Efficient partitioning of sporadic real-time tasks with shared resources and spin locks

Partitioned fixed-priority scheduling is widely used in embedded multiprocessor real-time systems due to its simplicity and low runtime overheads. However, it fundamentally requires a static mapping of tasks to processors to be determined. Optimal task set partitioning is known to be NP-hard, and the situation is further aggravated when limited resources (such as I/O ports, co-processors, buffers, etc.) must be shared among the tasks. Partitioning heuristics are much faster to compute, but may fail to find a valid mapping even if one exists.

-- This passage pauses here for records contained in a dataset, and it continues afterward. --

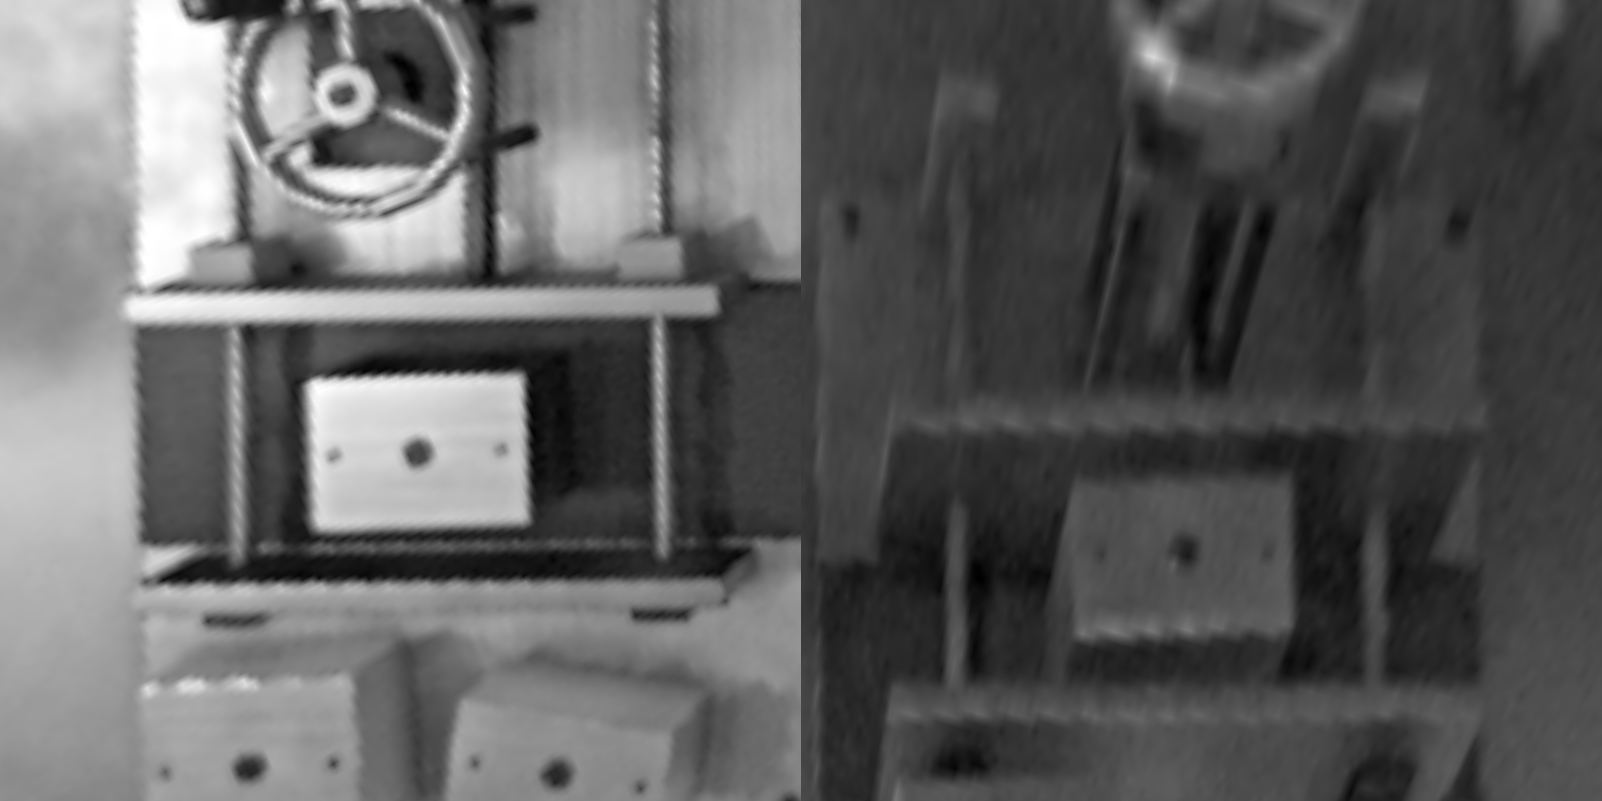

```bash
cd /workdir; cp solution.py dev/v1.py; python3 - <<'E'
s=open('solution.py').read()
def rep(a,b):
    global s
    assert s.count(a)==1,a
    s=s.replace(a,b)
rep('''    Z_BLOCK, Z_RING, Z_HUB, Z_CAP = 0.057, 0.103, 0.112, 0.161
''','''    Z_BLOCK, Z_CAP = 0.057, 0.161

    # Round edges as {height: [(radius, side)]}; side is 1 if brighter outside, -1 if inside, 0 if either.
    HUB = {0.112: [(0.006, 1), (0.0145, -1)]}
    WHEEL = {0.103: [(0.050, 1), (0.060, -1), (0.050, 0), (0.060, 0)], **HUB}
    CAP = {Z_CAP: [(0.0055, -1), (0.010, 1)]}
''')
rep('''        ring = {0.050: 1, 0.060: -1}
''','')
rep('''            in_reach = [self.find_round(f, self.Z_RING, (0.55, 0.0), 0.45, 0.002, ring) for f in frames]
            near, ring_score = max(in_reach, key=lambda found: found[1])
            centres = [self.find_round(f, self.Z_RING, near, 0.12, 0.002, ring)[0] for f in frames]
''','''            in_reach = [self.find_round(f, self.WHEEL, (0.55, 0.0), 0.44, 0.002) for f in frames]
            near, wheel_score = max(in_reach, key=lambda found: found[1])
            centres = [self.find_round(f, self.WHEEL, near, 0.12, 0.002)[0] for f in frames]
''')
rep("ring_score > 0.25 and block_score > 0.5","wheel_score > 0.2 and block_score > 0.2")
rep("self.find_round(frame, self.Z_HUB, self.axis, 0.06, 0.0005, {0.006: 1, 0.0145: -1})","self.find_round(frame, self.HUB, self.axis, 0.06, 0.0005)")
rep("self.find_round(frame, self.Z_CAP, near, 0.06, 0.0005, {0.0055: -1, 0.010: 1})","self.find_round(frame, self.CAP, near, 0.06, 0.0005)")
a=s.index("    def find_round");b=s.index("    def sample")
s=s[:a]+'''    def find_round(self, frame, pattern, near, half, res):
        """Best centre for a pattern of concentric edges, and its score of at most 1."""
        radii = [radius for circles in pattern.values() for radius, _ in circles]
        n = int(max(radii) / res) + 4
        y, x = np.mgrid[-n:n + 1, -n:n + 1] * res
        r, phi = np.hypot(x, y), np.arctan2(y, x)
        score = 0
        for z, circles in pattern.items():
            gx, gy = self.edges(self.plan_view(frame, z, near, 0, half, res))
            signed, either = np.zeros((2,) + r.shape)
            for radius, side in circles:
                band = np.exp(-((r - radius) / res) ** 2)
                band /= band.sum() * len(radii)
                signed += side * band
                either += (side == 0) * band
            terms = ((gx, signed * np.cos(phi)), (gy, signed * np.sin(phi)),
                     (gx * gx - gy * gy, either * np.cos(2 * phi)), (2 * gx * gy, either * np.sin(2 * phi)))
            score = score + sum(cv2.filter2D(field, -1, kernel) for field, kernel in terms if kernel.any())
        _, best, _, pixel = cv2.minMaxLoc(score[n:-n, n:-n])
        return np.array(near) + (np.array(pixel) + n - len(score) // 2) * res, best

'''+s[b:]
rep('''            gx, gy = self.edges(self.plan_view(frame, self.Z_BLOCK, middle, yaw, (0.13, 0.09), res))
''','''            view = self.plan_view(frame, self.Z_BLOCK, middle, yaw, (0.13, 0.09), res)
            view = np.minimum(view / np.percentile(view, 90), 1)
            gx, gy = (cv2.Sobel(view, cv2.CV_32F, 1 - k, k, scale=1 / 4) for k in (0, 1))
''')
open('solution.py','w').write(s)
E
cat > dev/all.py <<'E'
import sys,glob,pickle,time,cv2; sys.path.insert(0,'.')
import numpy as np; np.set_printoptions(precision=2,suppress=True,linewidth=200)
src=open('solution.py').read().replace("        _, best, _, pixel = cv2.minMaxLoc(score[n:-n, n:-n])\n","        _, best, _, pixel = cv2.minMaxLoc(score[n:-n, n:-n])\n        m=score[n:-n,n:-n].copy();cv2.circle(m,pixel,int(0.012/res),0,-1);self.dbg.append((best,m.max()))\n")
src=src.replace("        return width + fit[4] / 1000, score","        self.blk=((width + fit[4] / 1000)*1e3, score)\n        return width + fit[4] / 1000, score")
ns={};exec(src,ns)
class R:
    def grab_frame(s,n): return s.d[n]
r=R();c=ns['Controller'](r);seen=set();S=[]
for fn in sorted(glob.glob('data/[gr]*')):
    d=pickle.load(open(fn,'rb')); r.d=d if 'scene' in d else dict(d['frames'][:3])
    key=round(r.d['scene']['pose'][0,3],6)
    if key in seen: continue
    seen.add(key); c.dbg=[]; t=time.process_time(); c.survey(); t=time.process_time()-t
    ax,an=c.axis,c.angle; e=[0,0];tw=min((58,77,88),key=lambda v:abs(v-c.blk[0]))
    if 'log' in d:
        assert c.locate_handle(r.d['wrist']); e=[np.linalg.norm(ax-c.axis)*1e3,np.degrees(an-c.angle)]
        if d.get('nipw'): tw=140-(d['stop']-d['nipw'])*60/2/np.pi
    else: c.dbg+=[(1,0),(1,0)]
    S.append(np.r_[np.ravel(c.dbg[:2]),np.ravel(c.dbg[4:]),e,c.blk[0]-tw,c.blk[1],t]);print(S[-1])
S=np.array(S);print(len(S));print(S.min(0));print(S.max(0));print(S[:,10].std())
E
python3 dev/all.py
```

In practice, such inefficiencies can be addressed by over-provisioning processors (i.e., by using more and faster processors than strictly required), albeit at the expense of increased space, weight, and power (SWaP) requirements. This work makes two contributions towards the efficient mapping of real-time tasks that share resources protected by spin locks. First, an Integer Linear Programming (ILP) formulation of the problem is presented, which, while computationally expensive, is efficient in the sense that it will find a valid assignment if one exists, thereby minimizing processor requirements. This ILP formulation is the first optimal solution to the mapping problem in the presence of spin locks. Second, a new resource-aware partitioning heuristic is introduced, which, while not optimal, is efficient in the sense that it easily scales to large problem instances. Notably, the proposed heuristic is much simpler than prior approaches, parameter-free, and shown to perform well for a wide range of workloads.